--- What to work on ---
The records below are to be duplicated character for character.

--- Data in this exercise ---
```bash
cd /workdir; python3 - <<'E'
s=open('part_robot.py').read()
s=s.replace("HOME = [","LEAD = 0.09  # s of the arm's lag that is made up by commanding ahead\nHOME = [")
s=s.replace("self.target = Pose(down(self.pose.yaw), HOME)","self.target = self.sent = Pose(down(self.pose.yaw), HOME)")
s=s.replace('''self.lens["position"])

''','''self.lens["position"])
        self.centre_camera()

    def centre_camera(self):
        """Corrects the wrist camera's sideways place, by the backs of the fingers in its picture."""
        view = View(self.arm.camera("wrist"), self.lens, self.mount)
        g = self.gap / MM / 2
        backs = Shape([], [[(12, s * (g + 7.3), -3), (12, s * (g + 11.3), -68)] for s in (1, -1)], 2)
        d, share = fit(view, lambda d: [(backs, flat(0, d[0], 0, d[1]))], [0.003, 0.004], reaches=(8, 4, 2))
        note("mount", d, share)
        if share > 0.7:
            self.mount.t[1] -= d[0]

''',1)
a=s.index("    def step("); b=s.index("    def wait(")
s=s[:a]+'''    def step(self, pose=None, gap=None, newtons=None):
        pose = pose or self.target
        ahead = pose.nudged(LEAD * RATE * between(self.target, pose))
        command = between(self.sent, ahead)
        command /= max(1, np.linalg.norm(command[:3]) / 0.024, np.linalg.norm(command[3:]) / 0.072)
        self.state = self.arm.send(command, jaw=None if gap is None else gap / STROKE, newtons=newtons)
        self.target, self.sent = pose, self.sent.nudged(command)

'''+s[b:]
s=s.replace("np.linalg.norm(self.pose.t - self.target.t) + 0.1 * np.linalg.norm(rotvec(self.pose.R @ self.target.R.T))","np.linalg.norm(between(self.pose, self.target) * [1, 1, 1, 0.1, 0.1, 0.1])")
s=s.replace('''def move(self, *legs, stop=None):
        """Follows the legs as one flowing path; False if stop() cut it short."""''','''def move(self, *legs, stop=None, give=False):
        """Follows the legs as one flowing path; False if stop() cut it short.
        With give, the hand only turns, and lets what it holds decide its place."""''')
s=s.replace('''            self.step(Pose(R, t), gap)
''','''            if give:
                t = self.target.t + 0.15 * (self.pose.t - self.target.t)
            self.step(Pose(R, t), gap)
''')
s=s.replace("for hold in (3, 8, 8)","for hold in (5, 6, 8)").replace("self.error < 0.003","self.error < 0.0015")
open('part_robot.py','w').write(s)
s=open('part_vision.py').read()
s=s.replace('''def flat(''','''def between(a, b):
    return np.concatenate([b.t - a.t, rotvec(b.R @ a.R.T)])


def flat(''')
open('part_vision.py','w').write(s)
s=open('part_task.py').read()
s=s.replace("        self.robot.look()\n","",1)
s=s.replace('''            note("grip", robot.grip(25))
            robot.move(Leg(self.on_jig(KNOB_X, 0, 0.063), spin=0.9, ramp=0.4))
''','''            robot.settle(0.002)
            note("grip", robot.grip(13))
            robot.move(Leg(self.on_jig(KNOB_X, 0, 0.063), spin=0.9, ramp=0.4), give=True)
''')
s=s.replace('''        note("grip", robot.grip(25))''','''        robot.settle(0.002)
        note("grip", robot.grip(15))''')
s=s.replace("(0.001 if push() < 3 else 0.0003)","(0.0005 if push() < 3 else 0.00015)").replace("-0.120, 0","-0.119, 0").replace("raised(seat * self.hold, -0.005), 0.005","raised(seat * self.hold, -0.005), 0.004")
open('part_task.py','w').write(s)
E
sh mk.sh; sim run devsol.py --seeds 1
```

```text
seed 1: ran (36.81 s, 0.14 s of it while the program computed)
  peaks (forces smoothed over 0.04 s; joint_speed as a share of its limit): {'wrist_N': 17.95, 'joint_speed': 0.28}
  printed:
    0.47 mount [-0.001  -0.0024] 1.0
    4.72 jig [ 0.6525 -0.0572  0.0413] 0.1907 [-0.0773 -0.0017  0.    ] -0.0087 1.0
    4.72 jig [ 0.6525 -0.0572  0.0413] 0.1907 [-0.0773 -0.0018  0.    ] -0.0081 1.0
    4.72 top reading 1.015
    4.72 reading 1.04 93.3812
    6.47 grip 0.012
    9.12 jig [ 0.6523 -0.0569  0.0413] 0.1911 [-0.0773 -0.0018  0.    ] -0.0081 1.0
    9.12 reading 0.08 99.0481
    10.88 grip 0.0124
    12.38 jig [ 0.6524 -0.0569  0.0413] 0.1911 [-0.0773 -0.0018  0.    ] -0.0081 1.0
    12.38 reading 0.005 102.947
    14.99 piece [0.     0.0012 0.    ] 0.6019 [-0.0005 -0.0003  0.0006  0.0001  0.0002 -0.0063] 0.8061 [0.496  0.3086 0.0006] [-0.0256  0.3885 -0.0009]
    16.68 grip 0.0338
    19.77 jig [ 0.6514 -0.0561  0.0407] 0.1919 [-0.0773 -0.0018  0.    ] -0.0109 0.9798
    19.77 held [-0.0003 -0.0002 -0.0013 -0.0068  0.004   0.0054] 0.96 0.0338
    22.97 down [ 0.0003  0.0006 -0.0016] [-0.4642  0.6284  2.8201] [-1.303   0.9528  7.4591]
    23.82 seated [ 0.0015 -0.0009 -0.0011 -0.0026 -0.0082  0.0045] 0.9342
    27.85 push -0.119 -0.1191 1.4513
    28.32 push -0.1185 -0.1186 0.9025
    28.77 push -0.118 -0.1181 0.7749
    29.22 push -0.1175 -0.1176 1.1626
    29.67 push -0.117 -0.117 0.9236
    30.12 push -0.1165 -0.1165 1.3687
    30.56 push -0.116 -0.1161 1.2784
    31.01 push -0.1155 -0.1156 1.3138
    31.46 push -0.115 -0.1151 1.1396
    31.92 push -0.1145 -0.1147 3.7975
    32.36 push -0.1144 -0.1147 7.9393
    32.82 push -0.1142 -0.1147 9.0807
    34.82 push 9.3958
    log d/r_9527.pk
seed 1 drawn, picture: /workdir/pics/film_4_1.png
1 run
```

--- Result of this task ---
```bash
cd /workdir; python3 - <<'E'
s=open('part_robot.py').read()
s=s.replace("HOME = [","LEAD = 0.09  # s of the arm's lag that is made up by commanding ahead\nHOME = [")
s=s.replace("self.target = Pose(down(self.pose.yaw), HOME)","self.target = self.sent = Pose(down(self.pose.yaw), HOME)")
s=s.replace('''self.lens["position"])

''','''self.lens["position"])
        self.centre_camera()

    def centre_camera(self):
        """Corrects the wrist camera's sideways place, by the backs of the fingers in its picture."""
        view = View(self.arm.camera("wrist"), self.lens, self.mount)
        g = self.gap / MM / 2
        backs = Shape([], [[(12, s * (g + 7.3), -3), (12, s * (g + 11.3), -68)] for s in (1, -1)], 2)
        d, share = fit(view, lambda d: [(backs, flat(0, d[0], 0, d[1]))], [0.003, 0.004], reaches=(8, 4, 2))
        note("mount", d, share)
        if share > 0.7:
            self.mount.t[1] -= d[0]

''',1)
a=s.index("    def step("); b=s.index("    def wait(")
s=s[:a]+'''    def step(self, pose=None, gap=None, newtons=None):
        pose = pose or self.target
        ahead = pose.nudged(LEAD * RATE * between(self.target, pose))
        command = between(self.sent, ahead)
        command /= max(1, np.linalg.norm(command[:3]) / 0.024, np.linalg.norm(command[3:]) / 0.072)
        self.state = self.arm.send(command, jaw=None if gap is None else gap / STROKE, newtons=newtons)
        self.target, self.sent = pose, self.sent.nudged(command)

'''+s[b:]
s=s.replace("np.linalg.norm(self.pose.t - self.target.t) + 0.1 * np.linalg.norm(rotvec(self.pose.R @ self.target.R.T))","np.linalg.norm(between(self.pose, self.target) * [1, 1, 1, 0.1, 0.1, 0.1])")
s=s.replace('''def move(self, *legs, stop=None):
        """Follows the legs as one flowing path; False if stop() cut it short."""''','''def move(self, *legs, stop=None, give=False):
        """Follows the legs as one flowing path; False if stop() cut it short.
        With give, the hand only turns, and lets what it holds decide its place."""''')
s=s.replace('''            self.step(Pose(R, t), gap)
''','''            if give:
                t = self.target.t + 0.15 * (self.pose.t - self.target.t)
            self.step(Pose(R, t), gap)
''')
s=s.replace("for hold in (3, 8, 8)","for hold in (5, 6, 8)").replace("self.error < 0.003","self.error < 0.0015")
open('part_robot.py','w').write(s)
s=open('part_vision.py').read()
s=s.replace('''def flat(''','''def between(a, b):
    return np.concatenate([b.t - a.t, rotvec(b.R @ a.R.T)])


def flat(''')
open('part_vision.py','w').write(s)
s=open('part_task.py').read()
s=s.replace("        self.robot.look()\n","",1)
s=s.replace('''            note("grip", robot.grip(25))
            robot.move(Leg(self.on_jig(KNOB_X, 0, 0.063), spin=0.9, ramp=0.4))
''','''            robot.settle(0.002)
            note("grip", robot.grip(13))
            robot.move(Leg(self.on_jig(KNOB_X, 0, 0.063), spin=0.9, ramp=0.4), give=True)
''')
s=s.replace('''        note("grip", robot.grip(25))''','''        robot.settle(0.002)
        note("grip", robot.grip(15))''')
s=s.replace("(0.001 if push() < 3 else 0.0003)","(0.0005 if push() < 3 else 0.00015)").replace("-0.120, 0","-0.119, 0").replace("raised(seat * self.hold, -0.005), 0.005","raised(seat * self.hold, -0.005), 0.004")
open('part_task.py','w').write(s)
E
sh mk.sh; sim run devsol.py --seeds 1
```

```text
seed 1: ran (36.81 s, 0.14 s of it while the program computed)
  peaks (forces smoothed over 0.04 s; joint_speed as a share of its limit): {'wrist_N': 17.95, 'joint_speed': 0.28}
  printed:
    0.47 mount [-0.001  -0.0024] 1.0
    4.72 jig [ 0.6525 -0.0572  0.0413] 0.1907 [-0.0773 -0.0017  0.    ] -0.0087 1.0
    4.72 jig [ 0.6525 -0.0572  0.0413] 0.1907 [-0.0773 -0.0018  0.    ] -0.0081 1.0
    4.72 top reading 1.015
    4.72 reading 1.04 93.3812
    6.47 grip 0.012
    9.12 jig [ 0.6523 -0.0569  0.0413] 0.1911 [-0.0773 -0.0018  0.    ] -0.0081 1.0
    9.12 reading 0.08 99.0481
    10.88 grip 0.0124
    12.38 jig [ 0.6524 -0.0569  0.0413] 0.1911 [-0.0773 -0.0018  0.    ] -0.0081 1.0
    12.38 reading 0.005 102.947
    14.99 piece [0.     0.0012 0.    ] 0.6019 [-0.0005 -0.0003  0.0006  0.0001  0.0002 -0.0063] 0.8061 [0.496  0.3086 0.0006] [-0.0256  0.3885 -0.0009]
    16.68 grip 0.0338
    19.77 jig [ 0.6514 -0.0561  0.0407] 0.1919 [-0.0773 -0.0018  0.    ] -0.0109 0.9798
    19.77 held [-0.0003 -0.0002 -0.0013 -0.0068  0.004   0.0054] 0.96 0.0338
    22.97 down [ 0.0003  0.0006 -0.0016] [-0.4642  0.6284  2.8201] [-1.303   0.9528  7.4591]
    23.82 seated [ 0.0015 -0.0009 -0.0011 -0.0026 -0.0082  0.0045] 0.9342
    27.85 push -0.119 -0.1191 1.4513
    28.32 push -0.1185 -0.1186 0.9025
    28.77 push -0.118 -0.1181 0.7749
    29.22 push -0.1175 -0.1176 1.1626
    29.67 push -0.117 -0.117 0.9236
    30.12 push -0.1165 -0.1165 1.3687
    30.56 push -0.116 -0.1161 1.2784
    31.01 push -0.1155 -0.1156 1.3138
    31.46 push -0.115 -0.1151 1.1396
    31.92 push -0.1145 -0.1147 3.7975
    32.36 push -0.1144 -0.1147 7.9393
    32.82 push -0.1142 -0.1147 9.0807
    34.82 push 9.3958
    log d/r_9527.pk
seed 1 drawn, picture: /workdir/pics/film_4_1.png
1 run
```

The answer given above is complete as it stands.